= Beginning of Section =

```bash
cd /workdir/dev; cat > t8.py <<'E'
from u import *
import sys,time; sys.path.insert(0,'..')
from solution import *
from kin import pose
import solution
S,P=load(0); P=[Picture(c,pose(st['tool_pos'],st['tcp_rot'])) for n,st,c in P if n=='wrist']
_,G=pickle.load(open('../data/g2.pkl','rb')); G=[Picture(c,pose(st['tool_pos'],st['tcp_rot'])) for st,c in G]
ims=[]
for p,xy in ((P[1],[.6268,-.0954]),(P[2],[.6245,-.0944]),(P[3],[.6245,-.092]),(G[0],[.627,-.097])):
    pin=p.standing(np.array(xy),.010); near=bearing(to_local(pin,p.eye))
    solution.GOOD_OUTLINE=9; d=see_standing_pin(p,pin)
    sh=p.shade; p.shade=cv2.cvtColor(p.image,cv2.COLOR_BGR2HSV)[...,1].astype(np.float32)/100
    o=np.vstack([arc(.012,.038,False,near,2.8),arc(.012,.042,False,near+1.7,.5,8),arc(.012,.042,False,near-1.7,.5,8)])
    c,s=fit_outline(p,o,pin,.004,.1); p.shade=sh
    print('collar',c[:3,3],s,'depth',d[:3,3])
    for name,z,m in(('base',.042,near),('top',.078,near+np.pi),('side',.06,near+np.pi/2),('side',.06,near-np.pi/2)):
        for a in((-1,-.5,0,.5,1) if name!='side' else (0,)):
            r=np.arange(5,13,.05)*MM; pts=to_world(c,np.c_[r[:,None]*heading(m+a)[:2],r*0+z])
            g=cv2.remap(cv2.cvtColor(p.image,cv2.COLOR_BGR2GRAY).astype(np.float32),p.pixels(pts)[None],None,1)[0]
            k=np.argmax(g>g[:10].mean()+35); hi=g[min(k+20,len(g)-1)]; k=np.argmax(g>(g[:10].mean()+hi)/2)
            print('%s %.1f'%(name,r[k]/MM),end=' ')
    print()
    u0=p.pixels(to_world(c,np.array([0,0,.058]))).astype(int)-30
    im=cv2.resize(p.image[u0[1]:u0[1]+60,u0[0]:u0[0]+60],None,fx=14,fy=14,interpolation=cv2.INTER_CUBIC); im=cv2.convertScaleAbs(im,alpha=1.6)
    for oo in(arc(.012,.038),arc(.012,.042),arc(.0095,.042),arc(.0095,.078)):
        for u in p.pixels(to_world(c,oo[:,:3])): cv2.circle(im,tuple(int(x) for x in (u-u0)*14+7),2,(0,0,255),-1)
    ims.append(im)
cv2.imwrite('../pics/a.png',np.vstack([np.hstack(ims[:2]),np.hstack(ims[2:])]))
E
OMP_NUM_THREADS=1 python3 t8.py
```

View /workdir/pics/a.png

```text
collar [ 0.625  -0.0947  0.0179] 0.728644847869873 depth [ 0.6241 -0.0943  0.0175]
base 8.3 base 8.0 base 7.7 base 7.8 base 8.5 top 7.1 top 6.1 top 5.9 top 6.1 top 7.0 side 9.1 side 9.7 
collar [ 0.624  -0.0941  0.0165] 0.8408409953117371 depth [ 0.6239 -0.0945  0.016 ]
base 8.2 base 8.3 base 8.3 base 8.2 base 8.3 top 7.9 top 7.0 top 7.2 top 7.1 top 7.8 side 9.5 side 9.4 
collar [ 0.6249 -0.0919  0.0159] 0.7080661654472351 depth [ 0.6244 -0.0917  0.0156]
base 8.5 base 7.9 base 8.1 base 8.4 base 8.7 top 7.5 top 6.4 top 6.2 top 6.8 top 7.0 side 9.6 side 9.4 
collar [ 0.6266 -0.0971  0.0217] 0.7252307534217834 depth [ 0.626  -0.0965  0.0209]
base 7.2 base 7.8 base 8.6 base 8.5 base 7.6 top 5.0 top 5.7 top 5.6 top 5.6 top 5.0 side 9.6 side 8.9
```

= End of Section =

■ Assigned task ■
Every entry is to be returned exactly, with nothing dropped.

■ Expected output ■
```bash
cd /workdir/dev; cat > t8.py <<'E'
from u import *
import sys,time; sys.path.insert(0,'..')
from solution import *
from kin import pose
import solution
S,P=load(0); P=[Picture(c,pose(st['tool_pos'],st['tcp_rot'])) for n,st,c in P if n=='wrist']
_,G=pickle.load(open('../data/g2.pkl','rb')); G=[Picture(c,pose(st['tool_pos'],st['tcp_rot'])) for st,c in G]
ims=[]
for p,xy in ((P[1],[.6268,-.0954]),(P[2],[.6245,-.0944]),(P[3],[.6245,-.092]),(G[0],[.627,-.097])):
    pin=p.standing(np.array(xy),.010); near=bearing(to_local(pin,p.eye))
    solution.GOOD_OUTLINE=9; d=see_standing_pin(p,pin)
    sh=p.shade; p.shade=cv2.cvtColor(p.image,cv2.COLOR_BGR2HSV)[...,1].astype(np.float32)/100
    o=np.vstack([arc(.012,.038,False,near,2.8),arc(.012,.042,False,near+1.7,.5,8),arc(.012,.042,False,near-1.7,.5,8)])
    c,s=fit_outline(p,o,pin,.004,.1); p.shade=sh
    print('collar',c[:3,3],s,'depth',d[:3,3])
    for name,z,m in(('base',.042,near),('top',.078,near+np.pi),('side',.06,near+np.pi/2),('side',.06,near-np.pi/2)):
        for a in((-1,-.5,0,.5,1) if name!='side' else (0,)):
            r=np.arange(5,13,.05)*MM; pts=to_world(c,np.c_[r[:,None]*heading(m+a)[:2],r*0+z])
            g=cv2.remap(cv2.cvtColor(p.image,cv2.COLOR_BGR2GRAY).astype(np.float32),p.pixels(pts)[None],None,1)[0]
            k=np.argmax(g>g[:10].mean()+35); hi=g[min(k+20,len(g)-1)]; k=np.argmax(g>(g[:10].mean()+hi)/2)
            print('%s %.1f'%(name,r[k]/MM),end=' ')
    print()
    u0=p.pixels(to_world(c,np.array([0,0,.058]))).astype(int)-30
    im=cv2.resize(p.image[u0[1]:u0[1]+60,u0[0]:u0[0]+60],None,fx=14,fy=14,interpolation=cv2.INTER_CUBIC); im=cv2.convertScaleAbs(im,alpha=1.6)
    for oo in(arc(.012,.038),arc(.012,.042),arc(.0095,.042),arc(.0095,.078)):
        for u in p.pixels(to_world(c,oo[:,:3])): cv2.circle(im,tuple(int(x) for x in (u-u0)*14+7),2,(0,0,255),-1)
    ims.append(im)
cv2.imwrite('../pics/a.png',np.vstack([np.hstack(ims[:2]),np.hstack(ims[2:])]))
E
OMP_NUM_THREADS=1 python3 t8.py
```

View /workdir/pics/a.png

```text
collar [ 0.625  -0.0947  0.0179] 0.728644847869873 depth [ 0.6241 -0.0943  0.0175]
base 8.3 base 8.0 base 7.7 base 7.8 base 8.5 top 7.1 top 6.1 top 5.9 top 6.1 top 7.0 side 9.1 side 9.7 
collar [ 0.624  -0.0941  0.0165] 0.8408409953117371 depth [ 0.6239 -0.0945  0.016 ]
base 8.2 base 8.3 base 8.3 base 8.2 base 8.3 top 7.9 top 7.0 top 7.2 top 7.1 top 7.8 side 9.5 side 9.4 
collar [ 0.6249 -0.0919  0.0159] 0.7080661654472351 depth [ 0.6244 -0.0917  0.0156]
base 8.5 base 7.9 base 8.1 base 8.4 base 8.7 top 7.5 top 6.4 top 6.2 top 6.8 top 7.0 side 9.6 side 9.4 
collar [ 0.6266 -0.0971  0.0217] 0.7252307534217834 depth [ 0.626  -0.0965  0.0209]
base 7.2 base 7.8 base 8.6 base 8.5 base 7.6 top 5.0 top 5.7 top 5.6 top 5.6 top 5.0 side 9.6 side 8.9
```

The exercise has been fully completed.